Dałem się złapać. Teraz wreszcie dowiem się czegoś o nich.

Jakiś czas później...

-Kim wy jesteście? - zapytałem mężczyzny, wyglądającego na przywódce.

Milczał.

Zrezygnowany oparłem się o ścianę w celi.

-Czkawka, spokojnie. W końcu coś będą musieli nam powiedzieć. - oznajmiła Torvi.

-Tak, wiem, ale martwię się o Szczerbatka. - westchnąłem.

Nagle usłyszeliśmy zbliżające się do nas głosy.

-Co z nią zrobimy?

-Musimy jakoś wyciągnąć informacje. Potem coś się wymyśli, a póki co niech siedzi w celi.

-Jak każesz, panie.

-Kogo my tu mamy? - zapytał, jak zgaduje dowódca.

Był średniego wzrostu, na oko miał 40 lat. Jest szczupłej postawy, a jego mina wykrzywia się w paskudny uśmiech.

-Przedstawiają się jako jeźdźcy smoków. - odpowiedział strażnik.

-Nonsens. - skomentował, śmiejąc się.

-Skoro wiesz kim my jesteśmy to może łaskawie, zdradzisz swoją tożsamość? - zapytałem zirytowany.

-Jestem Malaroy. Największy łowca smoków w całym archipelagu. - rzekł z dumą i wyższością.

-Ta, a ja znosze złote jaja. - powiedział Mieczyk i wywrócił oczami, przez co kilku strażników się zaśmiało. Jednak zaraz ucichli.

-Skoro wykazujesz wobec mnie taką zniewagę, ja mogę wykazać ją, wobec twojego smoka. - zagroził.

Chwilę później, zaatakował go ktoś w kombinezonie. Powalił go i kilku innych straźników, nim został schwytany. Malaroy wstał i wytarł krew, wyciekającą z jego nosa. Podszedł do tajemniczego gościa i zapytał spokojnie:
-Życie ci nie miłe?

Mężczyzna milczał.

-Skoro nadal nie chce gadać, zamknijcie ją z jeźdźcami. - rozkazał i odszedł.

Myślałem, że to mężczyzna. Jak na kobietę bardzo dobrze walczy. Może uda nam się z nią porozumieć.

Strażnicy wprowadzili nową współlokatorke do klatki.
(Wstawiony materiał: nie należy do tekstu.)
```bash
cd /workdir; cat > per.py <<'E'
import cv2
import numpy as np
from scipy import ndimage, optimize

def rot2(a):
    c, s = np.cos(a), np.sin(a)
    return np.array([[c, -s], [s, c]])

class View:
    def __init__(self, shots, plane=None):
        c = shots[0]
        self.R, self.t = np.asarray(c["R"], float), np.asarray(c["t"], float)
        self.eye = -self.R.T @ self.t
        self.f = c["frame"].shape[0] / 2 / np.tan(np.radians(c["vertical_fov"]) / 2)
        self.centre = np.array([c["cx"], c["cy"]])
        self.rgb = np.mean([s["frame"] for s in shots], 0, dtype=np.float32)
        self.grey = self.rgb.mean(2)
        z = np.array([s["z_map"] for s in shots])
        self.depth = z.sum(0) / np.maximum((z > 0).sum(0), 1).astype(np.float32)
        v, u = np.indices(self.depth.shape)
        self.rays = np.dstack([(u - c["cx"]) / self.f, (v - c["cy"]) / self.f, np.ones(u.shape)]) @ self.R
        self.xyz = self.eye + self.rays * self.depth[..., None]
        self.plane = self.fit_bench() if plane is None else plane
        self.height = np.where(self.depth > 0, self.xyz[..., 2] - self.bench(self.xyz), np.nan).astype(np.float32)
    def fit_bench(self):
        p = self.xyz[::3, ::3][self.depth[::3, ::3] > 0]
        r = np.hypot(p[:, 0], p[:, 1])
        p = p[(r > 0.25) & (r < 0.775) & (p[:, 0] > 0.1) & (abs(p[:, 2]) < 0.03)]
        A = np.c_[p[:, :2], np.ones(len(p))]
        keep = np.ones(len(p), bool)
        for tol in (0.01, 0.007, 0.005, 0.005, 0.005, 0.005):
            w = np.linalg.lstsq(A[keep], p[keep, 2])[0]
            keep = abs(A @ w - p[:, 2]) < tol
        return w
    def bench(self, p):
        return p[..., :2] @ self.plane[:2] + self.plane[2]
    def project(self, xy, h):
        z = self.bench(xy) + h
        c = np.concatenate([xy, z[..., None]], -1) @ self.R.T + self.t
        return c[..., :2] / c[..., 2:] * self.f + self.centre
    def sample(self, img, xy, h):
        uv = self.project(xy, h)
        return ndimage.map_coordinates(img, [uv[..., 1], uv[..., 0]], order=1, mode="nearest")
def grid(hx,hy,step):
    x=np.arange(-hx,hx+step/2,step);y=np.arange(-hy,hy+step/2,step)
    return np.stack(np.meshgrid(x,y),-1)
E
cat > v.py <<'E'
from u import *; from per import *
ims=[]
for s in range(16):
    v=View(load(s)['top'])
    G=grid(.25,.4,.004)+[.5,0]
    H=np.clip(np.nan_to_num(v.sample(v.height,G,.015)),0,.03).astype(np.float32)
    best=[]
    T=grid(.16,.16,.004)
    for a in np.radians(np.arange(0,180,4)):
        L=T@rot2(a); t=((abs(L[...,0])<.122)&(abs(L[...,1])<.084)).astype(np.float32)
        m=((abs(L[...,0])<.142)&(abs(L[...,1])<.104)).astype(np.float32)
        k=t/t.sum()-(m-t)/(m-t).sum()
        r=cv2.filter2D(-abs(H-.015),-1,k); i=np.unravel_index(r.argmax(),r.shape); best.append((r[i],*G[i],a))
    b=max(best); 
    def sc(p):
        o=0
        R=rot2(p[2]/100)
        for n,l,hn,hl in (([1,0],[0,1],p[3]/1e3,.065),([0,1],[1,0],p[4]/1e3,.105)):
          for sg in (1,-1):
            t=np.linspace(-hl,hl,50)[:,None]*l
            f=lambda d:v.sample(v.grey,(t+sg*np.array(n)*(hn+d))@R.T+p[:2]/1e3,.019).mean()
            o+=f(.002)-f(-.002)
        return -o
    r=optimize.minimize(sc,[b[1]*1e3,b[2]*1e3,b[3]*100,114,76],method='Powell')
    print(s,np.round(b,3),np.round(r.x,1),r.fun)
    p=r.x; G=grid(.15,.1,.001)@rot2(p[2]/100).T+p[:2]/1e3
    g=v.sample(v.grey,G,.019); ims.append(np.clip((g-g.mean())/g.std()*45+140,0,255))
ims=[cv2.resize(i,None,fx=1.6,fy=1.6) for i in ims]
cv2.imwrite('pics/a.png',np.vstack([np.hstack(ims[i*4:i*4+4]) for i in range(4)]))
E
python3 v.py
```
Kiedy wyszli, spojrzała na każdego z nas i zdjęła hełm. Stało się coś, czego najmniej się spodziewałem.

-Astrid... - szepnąłem.

-Znamy się? - zapytała.

-Nie żartuj nawet. - powiedziałem po czym szczęśliwy, podszełem ją przytulić.

Chwilę potem leżałem na ziemi, a moja Astrid patrzyła na mnie jak na kretyna.

-Nie wiem kim jesteś, ale chyba powinieneś się leczyć. - warknęła.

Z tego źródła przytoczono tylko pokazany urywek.